Although it is unclear how well these servers will do in the open market, using Crusoe chips in this market appears to be a logical move, said Linley Gwennap, principal analyst of The Linley Group. Web servers are typically required to do relatively repetitive tasks, which often do not require the most ornate chips from Intel or Sun.
Besides that, space is king.
"If you can get rid of the heatsink," Gwennap said, referring to a cooling component, "you can double the number of processors."
Is size the answer?
RLX, founded by former executives from Compaq Computer, is essentially trying to produce smaller servers that consume less power. Although that goal would be contradictory under current server architectures, RLX believes the design of its upcoming servers will reverse the trend.
Adopting Crusoe processors, Hipp added, is not the only enhancement. RLX's servers also conserve on cable. A rack of the company's servers will require only about one-twelfth the amount of networking cable.
The servers also come in a different type of case. Current Web servers come in individual cases the size of pizza boxes that slide into racks. By contrast, RLX's server, code-named Razor, will essentially be naked circuit boards, or blades, that slide into a case that takes up less room than racks.
This type of server design is common in the telecommunications industry. Many of RLX's engineers, Hipp pointed out, come from networking company Nortel Networks.
The Razor also weighs less than comparable servers. A complete stack of Razor blades provides as much computing power as 15,000 pounds of servers from VA Linux Systems, Hipp asserts.
"If you can increase server density, you can increase efficiency," he said.
RLX will come out with its first servers during the first half of the year.
FiberCycle, a server start-up headed by Spiro Koulouros, will come out with its products sometime this year, a spokeswoman said, declining further comment.
By contrast, Rebel.com shows no preannouncement elusiveness. The Netwinder 3100 will be its first Transmeta-based server. The box will cost approximately $1,795 and come with a 5400 Crusoe processor, 128MB of memory, and a 10GB hard drive.

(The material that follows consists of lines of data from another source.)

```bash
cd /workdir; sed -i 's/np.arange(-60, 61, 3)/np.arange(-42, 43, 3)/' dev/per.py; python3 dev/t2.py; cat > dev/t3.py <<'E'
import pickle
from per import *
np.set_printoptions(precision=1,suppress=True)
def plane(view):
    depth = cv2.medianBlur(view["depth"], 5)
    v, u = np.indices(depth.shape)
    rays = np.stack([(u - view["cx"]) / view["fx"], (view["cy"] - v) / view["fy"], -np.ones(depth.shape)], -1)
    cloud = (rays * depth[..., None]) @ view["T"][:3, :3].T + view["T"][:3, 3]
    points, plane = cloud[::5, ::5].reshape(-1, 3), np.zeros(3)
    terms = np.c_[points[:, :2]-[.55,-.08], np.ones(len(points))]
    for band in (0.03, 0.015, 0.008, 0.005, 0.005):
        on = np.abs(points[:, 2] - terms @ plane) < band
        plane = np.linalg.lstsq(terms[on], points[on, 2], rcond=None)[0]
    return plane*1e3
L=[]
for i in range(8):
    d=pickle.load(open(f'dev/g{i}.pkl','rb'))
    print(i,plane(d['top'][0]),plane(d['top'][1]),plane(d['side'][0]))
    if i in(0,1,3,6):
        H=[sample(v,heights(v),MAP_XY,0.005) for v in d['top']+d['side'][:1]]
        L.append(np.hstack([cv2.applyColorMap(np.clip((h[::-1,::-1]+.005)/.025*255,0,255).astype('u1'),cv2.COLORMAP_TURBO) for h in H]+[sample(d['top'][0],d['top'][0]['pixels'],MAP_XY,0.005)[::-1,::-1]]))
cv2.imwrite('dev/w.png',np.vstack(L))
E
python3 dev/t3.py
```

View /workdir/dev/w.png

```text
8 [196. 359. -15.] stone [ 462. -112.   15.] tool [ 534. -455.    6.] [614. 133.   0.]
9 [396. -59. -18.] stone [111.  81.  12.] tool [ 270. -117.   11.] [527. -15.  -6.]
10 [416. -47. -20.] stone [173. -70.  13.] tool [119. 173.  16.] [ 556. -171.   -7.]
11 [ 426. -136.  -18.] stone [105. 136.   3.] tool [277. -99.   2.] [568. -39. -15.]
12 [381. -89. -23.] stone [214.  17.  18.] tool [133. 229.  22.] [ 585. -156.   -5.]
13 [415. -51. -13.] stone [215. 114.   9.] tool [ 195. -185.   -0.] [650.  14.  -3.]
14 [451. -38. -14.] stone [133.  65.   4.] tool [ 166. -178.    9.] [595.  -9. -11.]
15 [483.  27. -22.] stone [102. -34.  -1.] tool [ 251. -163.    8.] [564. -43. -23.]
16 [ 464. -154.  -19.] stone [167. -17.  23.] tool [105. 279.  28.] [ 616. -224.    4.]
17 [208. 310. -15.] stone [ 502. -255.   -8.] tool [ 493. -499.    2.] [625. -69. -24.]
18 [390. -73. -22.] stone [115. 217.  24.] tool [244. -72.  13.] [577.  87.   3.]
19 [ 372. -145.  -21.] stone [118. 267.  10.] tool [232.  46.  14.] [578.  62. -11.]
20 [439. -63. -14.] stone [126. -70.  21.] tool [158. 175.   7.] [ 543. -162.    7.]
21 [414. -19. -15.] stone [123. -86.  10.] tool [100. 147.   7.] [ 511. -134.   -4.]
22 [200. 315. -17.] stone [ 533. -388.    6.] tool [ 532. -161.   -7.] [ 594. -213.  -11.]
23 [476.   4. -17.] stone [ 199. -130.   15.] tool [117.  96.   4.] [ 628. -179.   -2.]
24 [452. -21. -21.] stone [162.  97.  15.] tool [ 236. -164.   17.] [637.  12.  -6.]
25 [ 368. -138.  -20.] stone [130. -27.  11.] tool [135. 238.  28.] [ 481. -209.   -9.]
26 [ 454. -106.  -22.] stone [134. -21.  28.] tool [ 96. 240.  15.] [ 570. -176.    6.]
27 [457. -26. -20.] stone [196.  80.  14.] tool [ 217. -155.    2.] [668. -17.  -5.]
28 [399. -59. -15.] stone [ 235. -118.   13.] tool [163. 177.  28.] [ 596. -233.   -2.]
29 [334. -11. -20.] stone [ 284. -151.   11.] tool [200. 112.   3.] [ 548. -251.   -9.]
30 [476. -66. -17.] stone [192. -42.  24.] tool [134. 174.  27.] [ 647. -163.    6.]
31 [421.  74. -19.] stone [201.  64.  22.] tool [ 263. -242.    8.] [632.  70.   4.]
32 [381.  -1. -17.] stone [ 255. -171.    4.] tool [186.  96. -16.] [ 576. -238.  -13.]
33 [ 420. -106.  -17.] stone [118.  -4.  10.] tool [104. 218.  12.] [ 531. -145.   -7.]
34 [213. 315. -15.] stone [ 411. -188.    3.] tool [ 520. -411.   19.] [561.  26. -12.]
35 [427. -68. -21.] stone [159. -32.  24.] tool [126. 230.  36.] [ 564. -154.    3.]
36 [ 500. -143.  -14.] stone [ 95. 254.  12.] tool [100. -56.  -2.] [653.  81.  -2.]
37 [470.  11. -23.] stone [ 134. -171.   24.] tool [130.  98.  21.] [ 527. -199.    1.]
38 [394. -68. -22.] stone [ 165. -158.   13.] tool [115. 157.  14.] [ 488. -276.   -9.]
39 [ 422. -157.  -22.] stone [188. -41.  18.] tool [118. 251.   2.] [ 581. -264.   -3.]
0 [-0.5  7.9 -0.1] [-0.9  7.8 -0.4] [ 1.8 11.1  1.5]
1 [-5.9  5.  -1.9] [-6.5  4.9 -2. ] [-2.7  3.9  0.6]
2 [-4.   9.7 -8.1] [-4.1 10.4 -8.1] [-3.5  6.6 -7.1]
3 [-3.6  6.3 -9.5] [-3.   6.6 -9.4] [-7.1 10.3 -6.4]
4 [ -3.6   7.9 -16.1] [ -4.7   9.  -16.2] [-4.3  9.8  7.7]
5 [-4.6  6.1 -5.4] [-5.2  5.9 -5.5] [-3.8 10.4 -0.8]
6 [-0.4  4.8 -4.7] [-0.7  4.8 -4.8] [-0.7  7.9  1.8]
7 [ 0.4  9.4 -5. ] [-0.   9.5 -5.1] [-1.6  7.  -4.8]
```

The current Netwinder comes with a StrongArm processor. Although the StrongArm is often held up as an example of a low-power chip, the Crusoe version is faster.
Unlike competitors' products, however, Transmeta-based servers will not be capable of multiprocessing. Transmeta is not planning to come out with a chipset that will allow for multiprocessor boxes, said Marc Adams, who runs Transmeta's non-notebook sales division. But because these servers require fewer fans and cooling components, he said, a single server case will be capable of containing two separate single-processor servers.